People power wins

Finally, faced with 18 days of awesome people power, Hosni Mubarak had to eat humble pie. There are many battles that lie ahead for the Egyptian people, but the present moment is the one to savour and to marvel at the persistence and resilience of Egyptians of all walks of life and various hues refusing to be diverted by the regime’s thugs and the ambivalence of the Army to retain their non-violent vigil for change in the appropriate setting of the Tahrir (Liberation) Square in Cairo.

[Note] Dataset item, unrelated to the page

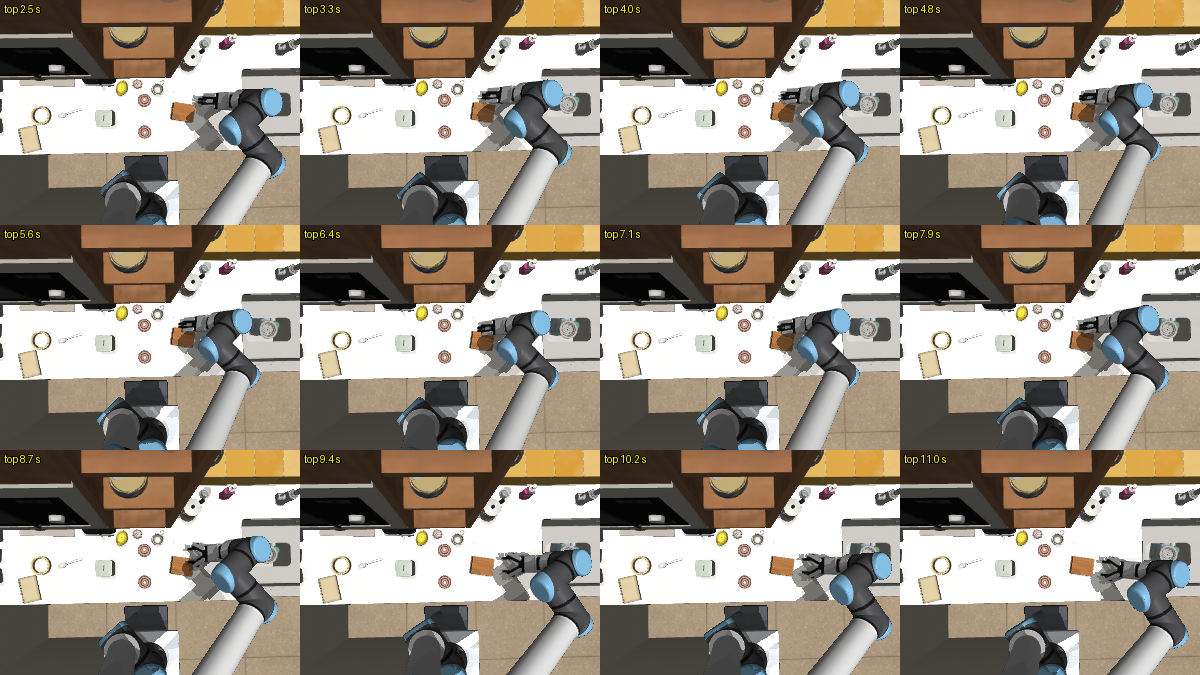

There are lessons to be learned from the Egyptian people’s triumph. First, even a region as numbed as the Middle East and North Africa — West Asia for us — by decades and centuries of autocratic rule is not immune to the virus of freedom. The propitious factors that brought about the Egyptian triumph were a complex mix: the Tunisian example showing that people can overturn a long oppressive Arab regime, prevailing economic hardships combined with high food inflation, the Internet revolution and the social network sites enabling a young savvy generation to subvert the control mechanisms of the state, the Al Jazeera satellite television channel in Arabic with its bold reporting transforming the Arab world and a sense of humiliation of an oppressed people who could feel the air of freedom in the world.
The brave Tunisians showed the way, but the fall of the Mubarak regime represents a tectonic shift in the Arab world. US President Barack Obama said that Egypt would not be the same again; indeed, the Arab world will not be the same again. Egypt, the most populous Arab nation and the traditional leader in the region, has been punching below its weight because the compact it made with the US meant that it had sold itself for $1.3 billion in military aid each year to protect Israel and the peace treaty it signed with Jerusalem. It had lost the headquarters of the Arab League after it signed the peace treaty and it took Cairo much diplomatic footwork
and long years to rehabilitate itself.
It was, indeed, a curious fact that West Asia was the only region of the world, with the exception of Israel and an Iran whose revolution was transformed into a theocracy, that seemed immune to the winds of change. First Tunisia and now Egypt have changed that sorry state, and the reaction of other regional states shows how nervous they are. Israel was rooting for Mr Mubarak because he was seen as the guarantor of the peace treaty and helped stymie the Palestinians through an inhuman blockade and pretended there was a peace process. Other countries such as Saudi Arabia and Syria have their own anxieties. But two crucial factors that helped maintain the autocratic nature of Arab states were America’s need to buttress the Israeli state in continued occupation of Palestinian land since 1967 and exaggerated fears of Islamic fundamentalism if the strong men would go. Western interest in the region, of course, stemmed from its oil and gas riches.
Circumstances vary from country to country, but it will now be very difficult for other rulers of the ilk of Mr Mubarak to ward off what began in Tunisia. Some have already tried to give sops to their people, others promise of greater breathing space. But the atmosphere in the region is brittle and any spark can unleash people power, which has proved so effective in upsetting long-ruling autocracies.
The strong men have no answer to the new menace, as they view the tsunami that has hit their old comfortable worlds. One must distinguish between the Gulf monarchies and the other states. Gulf rulers, flush with oil and gas money, have a compact with their subjects: cradle to grave welfare in exchange for their quiescence in the political field. For others, economic problems and rising inequities are ticking bombs waiting to blow up their regimes.
Apart from Israel, some other Arab states pressed Washington, itself torn between political prudence and a pitch for democracy, to let Mr Mubarak stay. The US administration was divided between those in favour of Mr Mubarak and others opposed to his continued rule, given the nature of the protests. Strangely, President Obama’s special envoy to Mr Mubarak publicly supported the defrocked President remaining in charge till the planned September handover. Having relied on autocrats for so long for reasons of state, the US could hardly jettison them,
the Israeli issue always trumping America’s West Asia policy.
A black chapter in the drama preceding Mr Mubarak’s fall concerns the attitude of UN Secretary-General Ban Ki-moon. He publicly endorsed Mr Mubarak’s presidency during the transition process, accenting stability above everything else, very similar to the vocabulary US secretary of state Hillary Clinton was using at that time. As Mr Ban’s distinguished predecessor, once removed, Boutros Boutros-Ghali, has revealed in his book after the US had blackballed him for the usual second term, the head of the UN administration must maintain his equation with the organisation’s most important member. But there is a difference between accommodating the US and being subservient to it. It is a tragedy for the UN that its highest functionary should choose to please the US and vote against freedom and justice.
But this is Egypt’s moment of glory and no one can take it away from the Egyptian people. If Tunisia showed the way, Egyptians demonstrated that an entrenched dictatorship underpinned by a ruthlessly efficient secret police apparatus — America’s favourite for the rendition of suspected terrorists from Afghanistan — can be brought down in two and a half weeks.